Hōonkō (報恩講) is a holiday in the Jodo Shinshu tradition of Buddhism which commemorates the death of its founder, Shinran Shonin. Depending on whether the old Japanese lunar calendar is used, or the western Gregorian calendar, typically this holiday is observed either in around 28 November (as in the Higashi Honganji) or early January from the 9th to the 16th (as in the Nishi Honganji) respectively. This holiday is among the most important observed in the Jodo Shinshu tradition. The observance began after Shinran's youngest daughter, Kakushinni , assumed administration of Shinran's mausoleum, a duty later inherited by her descendants, who ultimately became the Monshu of Jodo Shinshu. In the word hōonkō; 'hōon' means "return of gratitude" and 'ko' means "to clarify the meaning of" or "gathering"'.

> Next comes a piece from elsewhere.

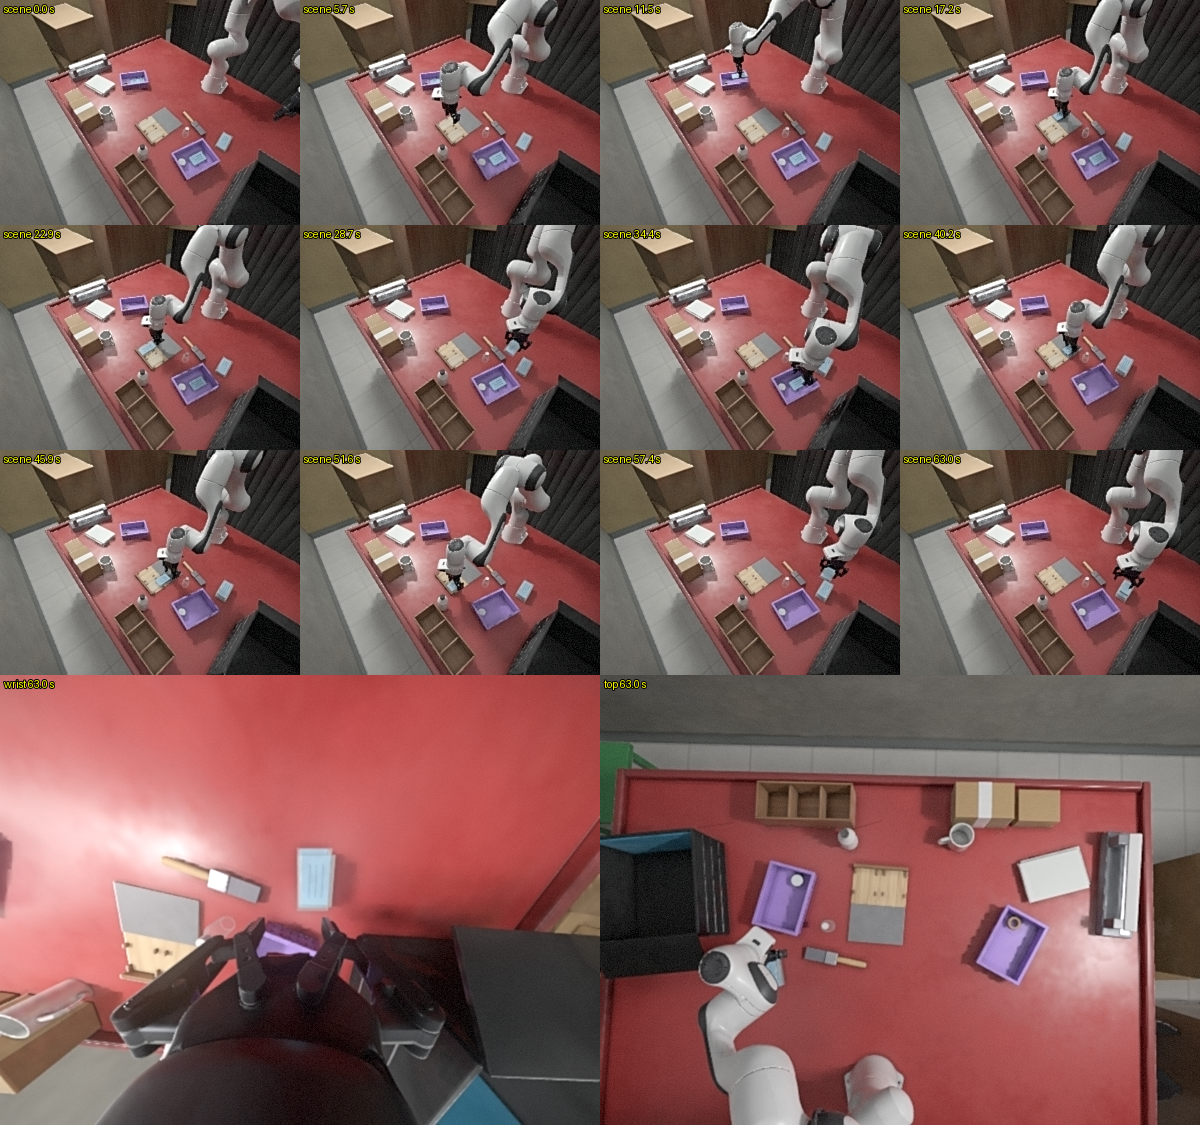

A typical service for Hoonko will consist of reciting Shinran's hymn, the Shoshinge, and a reading from the life of Shinran. Followers will sometimes observe a strict diet that day, preferring to eat shōjin ryōri or "Buddhist cuisine", though this is entirely optional. Temple services will often serve Buddhist cuisine after service, including vegetarian ozōni, adzuki, and mochi.

== History ==
In the first decade after the death of Shinran, his grave in the eastern hills of Kyoto known as Otani (now Higashiyama-ku) was marked by a simple stone monument with the six kanji of the nenbutsu. At the initiative of Kakushinni, the ashes were moved in 1272. The new location in Otani was further west, near the original grave of Hōnen, and a small hexagonal chapel was built on land donated by Kakushinni that had belonged to her deceased husband. Yearly ceremonies were celebrated by Shin followers from the beginning of this mausoleum. Shinran's great grandson Kakunyo was instrumental in establishing the Hōonkō rituals.